Economic Development Administration (EDA) Title IX Revolving Loan Fund
Title IX is similar to the Rural Business Initiative Program except that the program is primarily used in conjunction with manufacturing, distribution or technology-based firms that have the ability to create higher-skilled, higher wage jobs for area residents.  The Title IX loan program is used in conjunction with a combination of business equity and conventional lending or other public sector financing sources without the normal cumbersome strings of public sector financing.
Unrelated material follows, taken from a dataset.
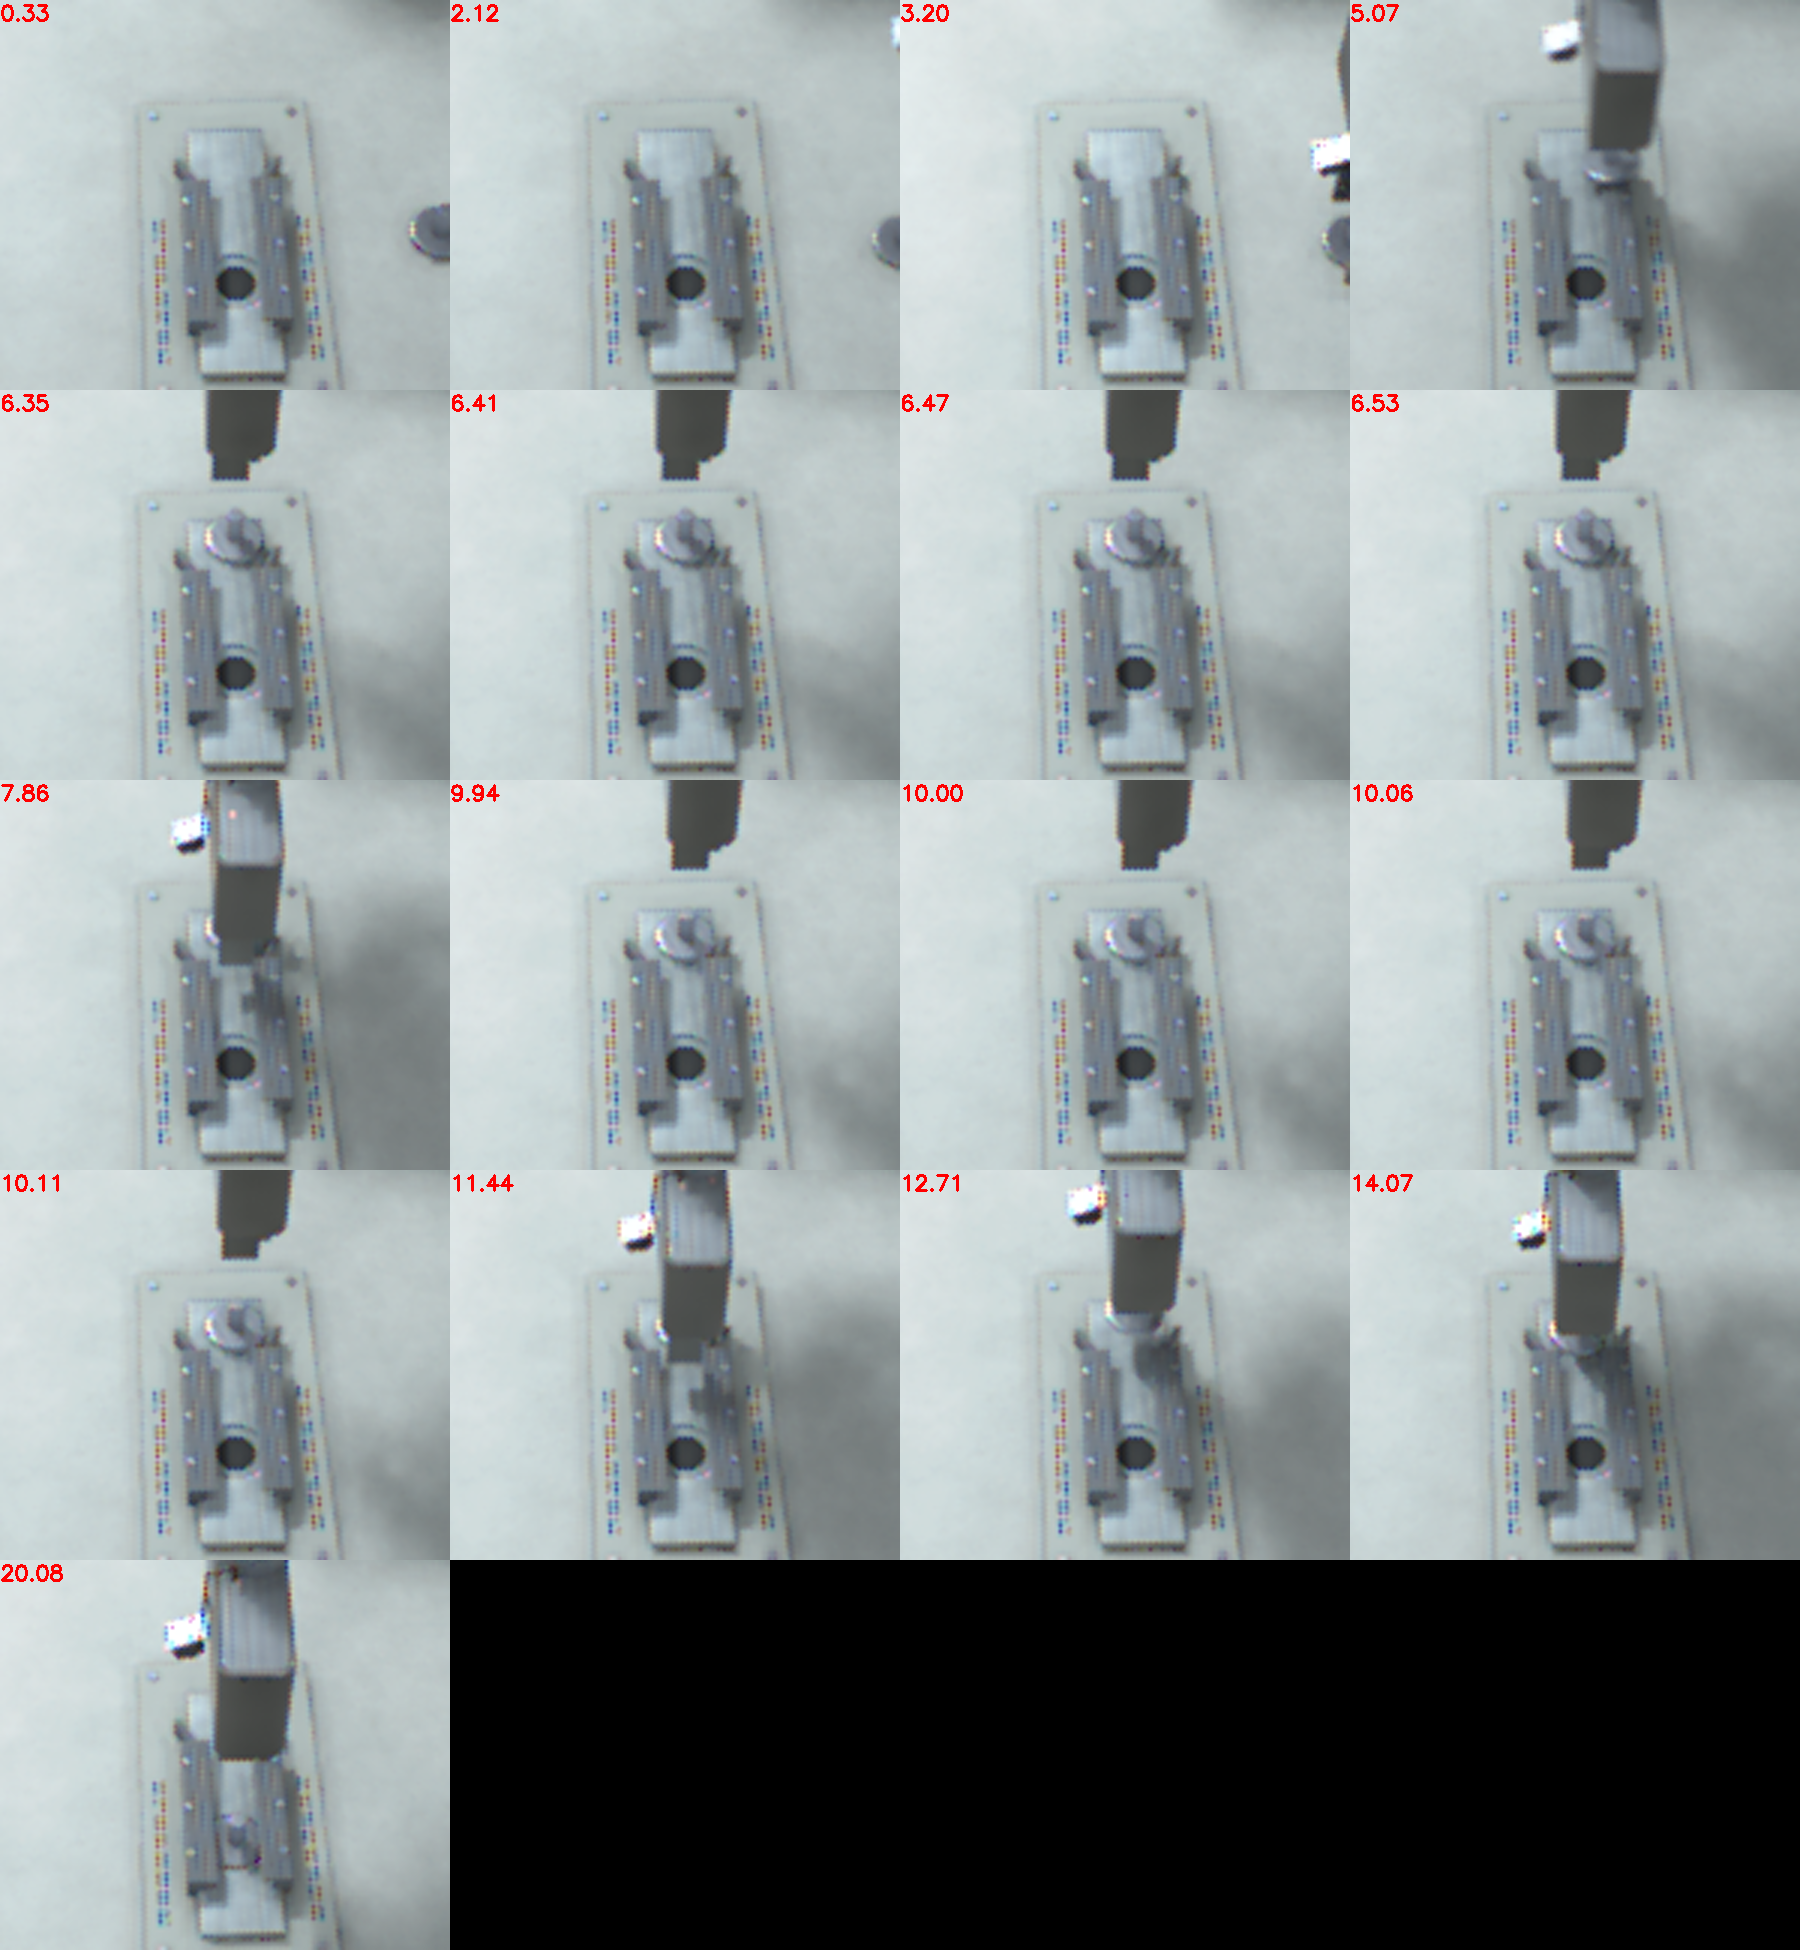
A maximum of 25% of the total project cost or $200,000 (whichever is less) can be loaned under the Title IX program based on $25,000 loaned per job created or retained.

Small Business Administration (SBA) 504 Certified Development Company Loan Program
This program is also available through the South Central Illinois Planning and Development Commission. The objective of the program is to assist small and medium-sized start-up and existing business in obtaining competitively priced, long-term, fixed-rate, subordinated financing for fixed asset needs often with a reasonably low equity injection for established profitable firms. Financing of up to $2.0 million, or a maximum of 40% of the project’s total cost, (whichever is less) may be obtained at fixed rates for either 10 or 20 years based on $65,000 per job created or retained.  504 financing for rural manufacturing borrowers of up to $4.0 million are possible based upon the creation or retention of one full time job for each $100,000 in 504 financing.  For the balance of 2009, the normal 3.0% 504 processing fee normally charged by SBA to borrower has been “waived” as part of the ARRA provisions.
Low Interest Loans – Community Development Corporation
The Jefferson, Marion and Washington County Community Development Corporation offers below market, low interest loans to qualifying businesses.